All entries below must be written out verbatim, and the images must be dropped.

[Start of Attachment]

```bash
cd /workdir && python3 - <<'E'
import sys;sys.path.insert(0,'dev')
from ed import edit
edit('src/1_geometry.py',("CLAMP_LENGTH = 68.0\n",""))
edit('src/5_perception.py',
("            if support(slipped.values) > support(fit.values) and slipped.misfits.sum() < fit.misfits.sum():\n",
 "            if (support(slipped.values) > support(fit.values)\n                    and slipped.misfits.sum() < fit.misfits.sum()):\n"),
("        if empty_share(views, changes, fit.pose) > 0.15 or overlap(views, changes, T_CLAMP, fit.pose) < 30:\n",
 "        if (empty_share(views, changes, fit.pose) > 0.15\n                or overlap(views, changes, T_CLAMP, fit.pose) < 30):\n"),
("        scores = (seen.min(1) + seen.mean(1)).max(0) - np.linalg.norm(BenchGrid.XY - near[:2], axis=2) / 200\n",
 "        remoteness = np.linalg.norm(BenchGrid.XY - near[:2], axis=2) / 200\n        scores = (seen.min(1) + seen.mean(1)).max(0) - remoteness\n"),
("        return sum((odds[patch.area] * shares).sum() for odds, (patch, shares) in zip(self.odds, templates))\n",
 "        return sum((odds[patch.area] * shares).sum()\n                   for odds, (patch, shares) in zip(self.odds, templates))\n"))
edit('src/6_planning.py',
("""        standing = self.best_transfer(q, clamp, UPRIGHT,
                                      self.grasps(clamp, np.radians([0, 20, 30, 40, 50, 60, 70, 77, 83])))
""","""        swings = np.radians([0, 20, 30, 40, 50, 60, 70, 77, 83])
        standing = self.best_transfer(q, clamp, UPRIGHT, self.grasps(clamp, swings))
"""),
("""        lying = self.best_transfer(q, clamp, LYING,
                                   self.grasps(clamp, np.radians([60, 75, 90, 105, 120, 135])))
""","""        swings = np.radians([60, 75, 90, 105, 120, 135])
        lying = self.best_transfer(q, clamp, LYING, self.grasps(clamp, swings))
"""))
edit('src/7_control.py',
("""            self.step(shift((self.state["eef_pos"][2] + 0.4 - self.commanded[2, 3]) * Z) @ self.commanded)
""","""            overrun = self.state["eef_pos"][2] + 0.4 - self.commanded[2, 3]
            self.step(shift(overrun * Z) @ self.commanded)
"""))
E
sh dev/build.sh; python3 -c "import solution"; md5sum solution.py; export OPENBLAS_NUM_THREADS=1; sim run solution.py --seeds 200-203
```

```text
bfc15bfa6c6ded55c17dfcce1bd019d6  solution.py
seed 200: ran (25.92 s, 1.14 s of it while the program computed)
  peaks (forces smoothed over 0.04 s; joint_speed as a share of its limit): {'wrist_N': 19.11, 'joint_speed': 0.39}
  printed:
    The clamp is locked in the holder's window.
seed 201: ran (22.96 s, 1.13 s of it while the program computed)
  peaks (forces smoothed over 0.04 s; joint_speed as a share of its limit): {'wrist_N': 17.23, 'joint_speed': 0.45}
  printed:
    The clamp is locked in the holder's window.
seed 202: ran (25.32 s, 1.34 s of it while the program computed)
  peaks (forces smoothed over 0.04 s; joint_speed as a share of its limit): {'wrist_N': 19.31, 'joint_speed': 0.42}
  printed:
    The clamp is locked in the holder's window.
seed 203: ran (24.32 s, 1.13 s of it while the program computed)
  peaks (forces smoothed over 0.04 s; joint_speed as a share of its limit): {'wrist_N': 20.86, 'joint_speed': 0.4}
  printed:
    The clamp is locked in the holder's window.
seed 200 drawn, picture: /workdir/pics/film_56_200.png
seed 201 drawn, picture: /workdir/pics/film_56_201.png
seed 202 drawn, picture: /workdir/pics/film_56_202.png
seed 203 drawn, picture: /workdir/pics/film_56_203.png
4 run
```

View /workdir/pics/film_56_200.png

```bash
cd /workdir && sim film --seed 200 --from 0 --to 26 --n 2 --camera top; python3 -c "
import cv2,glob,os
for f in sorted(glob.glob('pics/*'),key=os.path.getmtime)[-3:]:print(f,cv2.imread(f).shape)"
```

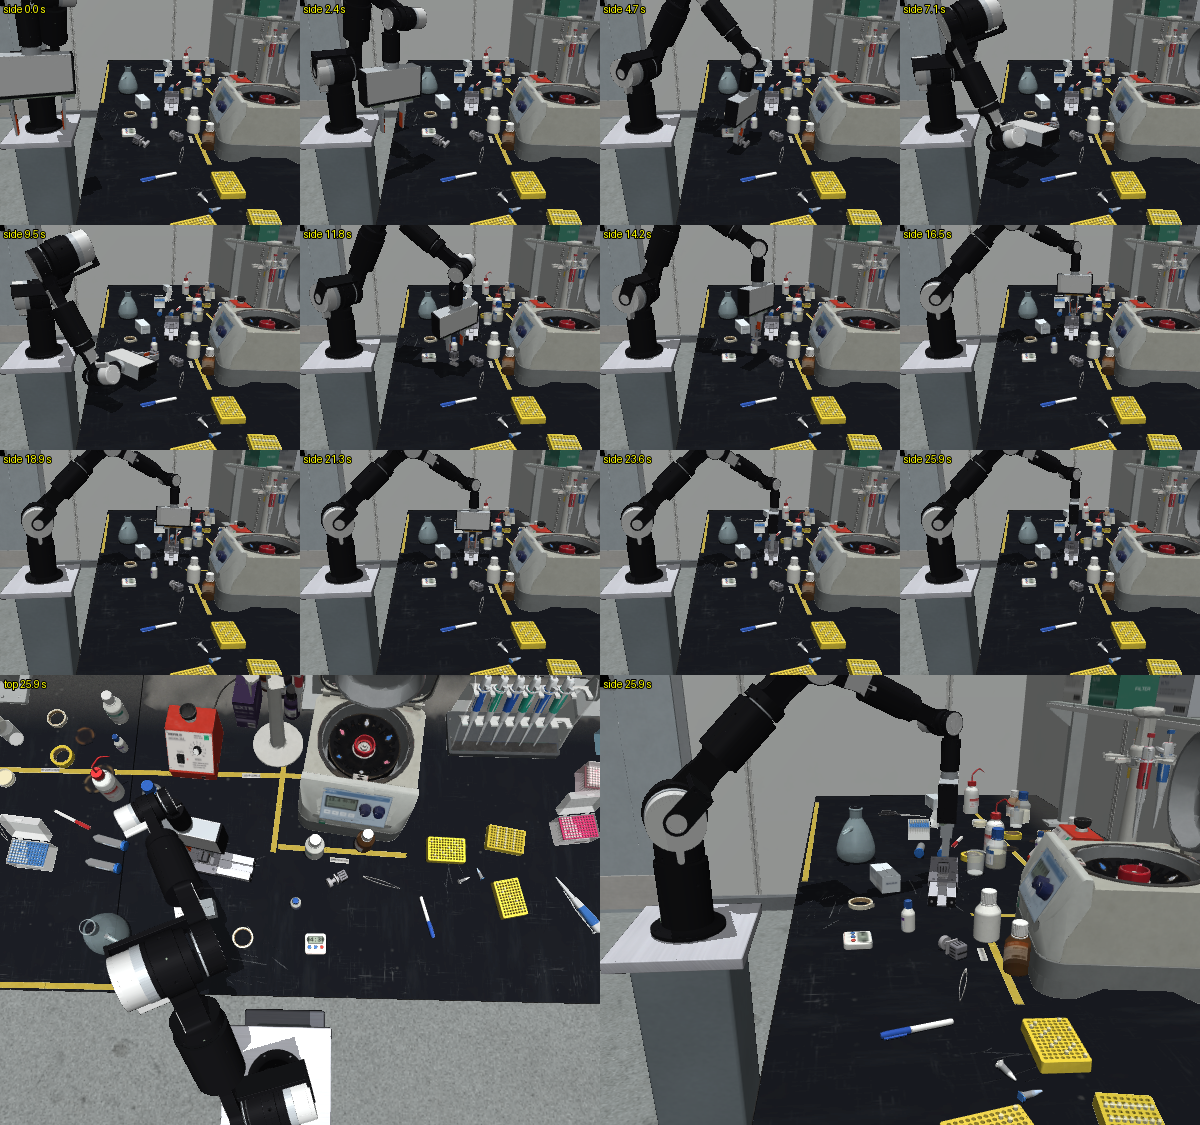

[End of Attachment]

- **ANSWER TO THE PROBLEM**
```bash
cd /workdir && python3 - <<'E'
import sys;sys.path.insert(0,'dev')
from ed import edit
edit('src/1_geometry.py',("CLAMP_LENGTH = 68.0\n",""))
edit('src/5_perception.py',
("            if support(slipped.values) > support(fit.values) and slipped.misfits.sum() < fit.misfits.sum():\n",
 "            if (support(slipped.values) > support(fit.values)\n                    and slipped.misfits.sum() < fit.misfits.sum()):\n"),
("        if empty_share(views, changes, fit.pose) > 0.15 or overlap(views, changes, T_CLAMP, fit.pose) < 30:\n",
 "        if (empty_share(views, changes, fit.pose) > 0.15\n                or overlap(views, changes, T_CLAMP, fit.pose) < 30):\n"),
("        scores = (seen.min(1) + seen.mean(1)).max(0) - np.linalg.norm(BenchGrid.XY - near[:2], axis=2) / 200\n",
 "        remoteness = np.linalg.norm(BenchGrid.XY - near[:2], axis=2) / 200\n        scores = (seen.min(1) + seen.mean(1)).max(0) - remoteness\n"),
("        return sum((odds[patch.area] * shares).sum() for odds, (patch, shares) in zip(self.odds, templates))\n",
 "        return sum((odds[patch.area] * shares).sum()\n                   for odds, (patch, shares) in zip(self.odds, templates))\n"))
edit('src/6_planning.py',
("""        standing = self.best_transfer(q, clamp, UPRIGHT,
                                      self.grasps(clamp, np.radians([0, 20, 30, 40, 50, 60, 70, 77, 83])))
""","""        swings = np.radians([0, 20, 30, 40, 50, 60, 70, 77, 83])
        standing = self.best_transfer(q, clamp, UPRIGHT, self.grasps(clamp, swings))
"""),
("""        lying = self.best_transfer(q, clamp, LYING,
                                   self.grasps(clamp, np.radians([60, 75, 90, 105, 120, 135])))
""","""        swings = np.radians([60, 75, 90, 105, 120, 135])
        lying = self.best_transfer(q, clamp, LYING, self.grasps(clamp, swings))
"""))
edit('src/7_control.py',
("""            self.step(shift((self.state["eef_pos"][2] + 0.4 - self.commanded[2, 3]) * Z) @ self.commanded)
""","""            overrun = self.state["eef_pos"][2] + 0.4 - self.commanded[2, 3]
            self.step(shift(overrun * Z) @ self.commanded)
"""))
E
sh dev/build.sh; python3 -c "import solution"; md5sum solution.py; export OPENBLAS_NUM_THREADS=1; sim run solution.py --seeds 200-203
```

```text
bfc15bfa6c6ded55c17dfcce1bd019d6  solution.py
seed 200: ran (25.92 s, 1.14 s of it while the program computed)
  peaks (forces smoothed over 0.04 s; joint_speed as a share of its limit): {'wrist_N': 19.11, 'joint_speed': 0.39}
  printed:
    The clamp is locked in the holder's window.
seed 201: ran (22.96 s, 1.13 s of it while the program computed)
  peaks (forces smoothed over 0.04 s; joint_speed as a share of its limit): {'wrist_N': 17.23, 'joint_speed': 0.45}
  printed:
    The clamp is locked in the holder's window.
seed 202: ran (25.32 s, 1.34 s of it while the program computed)
  peaks (forces smoothed over 0.04 s; joint_speed as a share of its limit): {'wrist_N': 19.31, 'joint_speed': 0.42}
  printed:
    The clamp is locked in the holder's window.
seed 203: ran (24.32 s, 1.13 s of it while the program computed)
  peaks (forces smoothed over 0.04 s; joint_speed as a share of its limit): {'wrist_N': 20.86, 'joint_speed': 0.4}
  printed:
    The clamp is locked in the holder's window.
seed 200 drawn, picture: /workdir/pics/film_56_200.png
seed 201 drawn, picture: /workdir/pics/film_56_201.png
seed 202 drawn, picture: /workdir/pics/film_56_202.png
seed 203 drawn, picture: /workdir/pics/film_56_203.png
4 run
```

View /workdir/pics/film_56_200.png

```bash
cd /workdir && sim film --seed 200 --from 0 --to 26 --n 2 --camera top; python3 -c "
import cv2,glob,os
for f in sorted(glob.glob('pics/*'),key=os.path.getmtime)[-3:]:print(f,cv2.imread(f).shape)"
```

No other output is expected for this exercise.